A single large cell would be more compact because there isn’t the dead space between cells, but you wouldn’t want to do that because it would be difficult to built a battery of much larger size and maintain the tight quality control required for safe operation, and a thermal runaway with a very large cell would be catastrophic versus individual cells that will pop off one at a time, at least slowing the progress of a fire. There are newer ‘prismatic’ cells that are rectangular and can be packed more closely together and using a chemistry less likely to undergo thermal runaway but the “casings and connectors” are vital parts of a safe and modular battery pack construction.
Stranger
Plus, a giant cell wouldn’t have nearly enough cooling capacity. Batteries are efficient but they aren’t perfectly efficient, and they need to be cooled so as not to damage themselves when charging/discharging.
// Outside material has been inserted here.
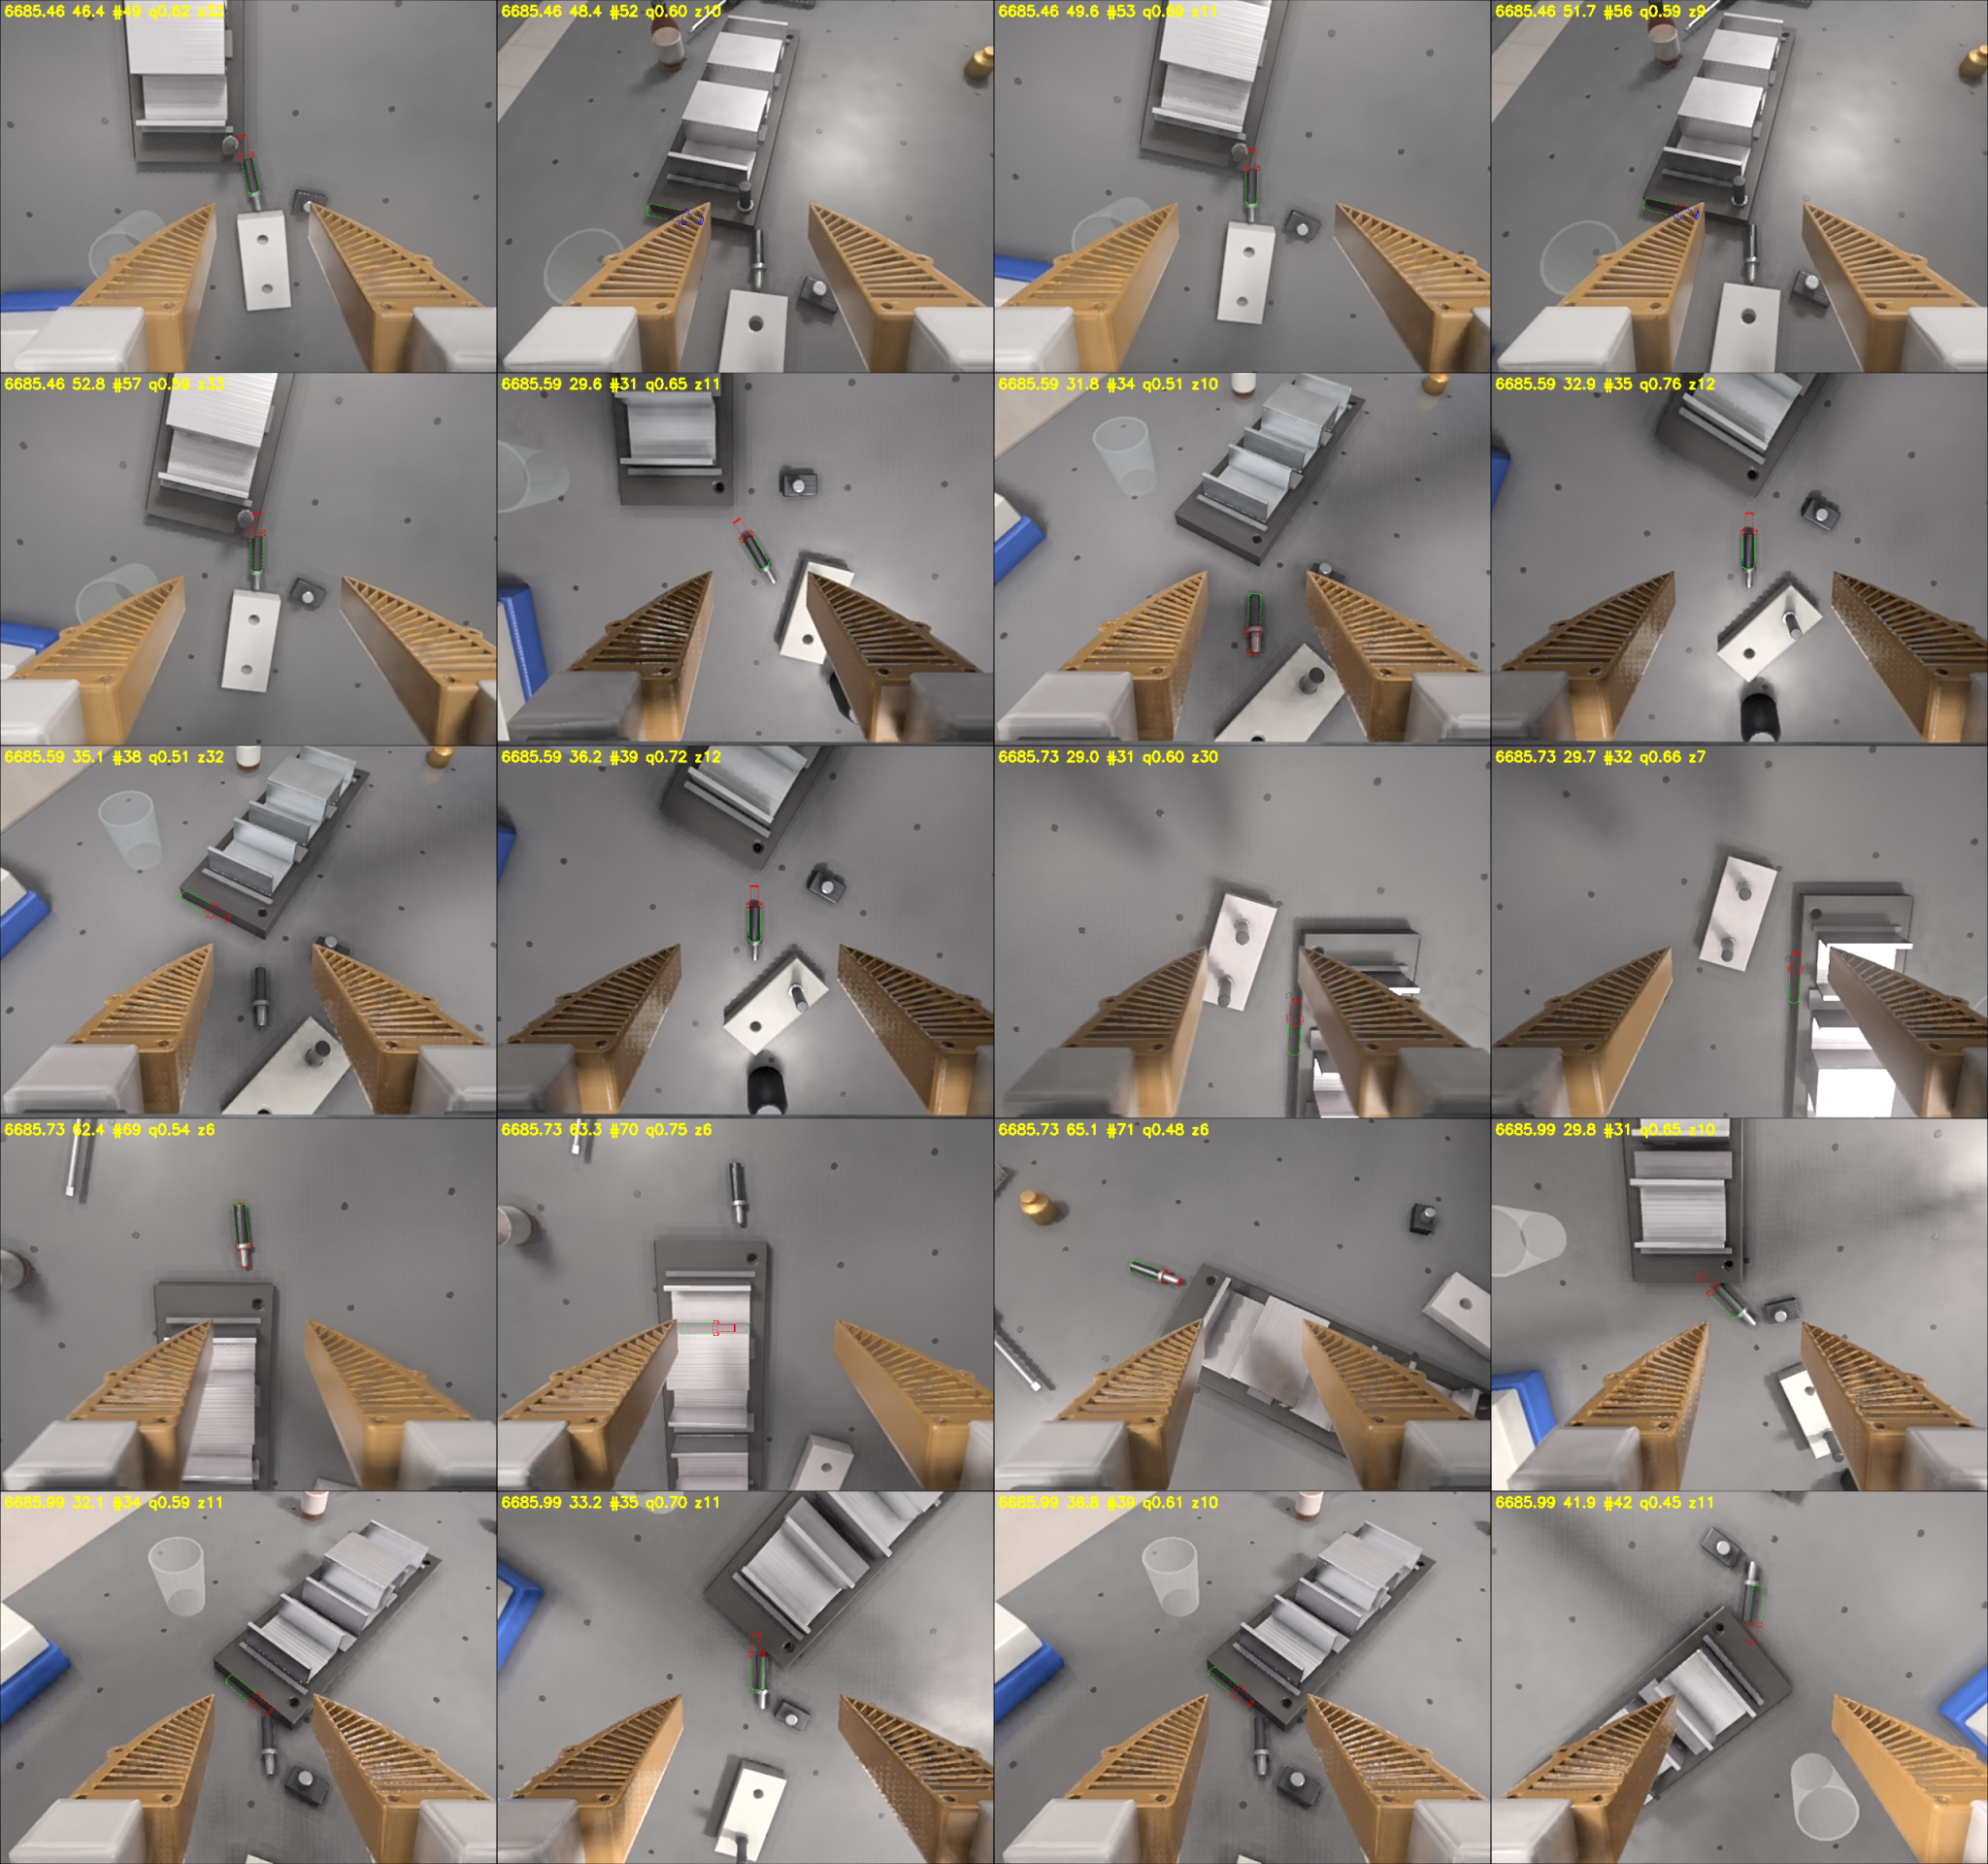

Cylindrical cells play nicely here, since you can have a hex packing, but spread the cells out slightly, and run cooling channels between them.
This is all more difficult with prismatic or pouch cells. The theoretical packing density is slightly better (rectangles can pack 100%, while cylinders only 93%), but in practice cylindrical cells give somewhat better performance.
Cells also have to deal with internal pressure. Cylinders stand up well to pressure. Pouch/prismatic cells need some external force, which means that the pack container needs to be beefier.
Cylindrical cells have been getting bigger; as wolfpup says, from 18650 to 2170 to 4680. Cells have also been getting better, slightly reducing the need for cooling, and the way the cells transmit heat to the case has improved. That has made up for some of the loss in surface area with increasing cylinder size. But not perfectly, and the highest performance cars tend to use the smaller cells (either 18650 or 2170). The Cybertruck may be an exception, but it uses the second-gen 4680 cells, and we don’t know much about what they’ve improved. They’re claiming up to 350 kW charging, but without knowing the overall charge curve, we can’t say if they’ve totally solved the cooling problem with the larger cells.
There are EV’s that use rectangular cells.
Admittedly Robert does tend to concentrate on prototypes and oddities, but off the top of my head I’ve seen him pull apart at least three and maybe more EV’s with rectangular cells.
He’s a hoot, by the way. Well worth watching.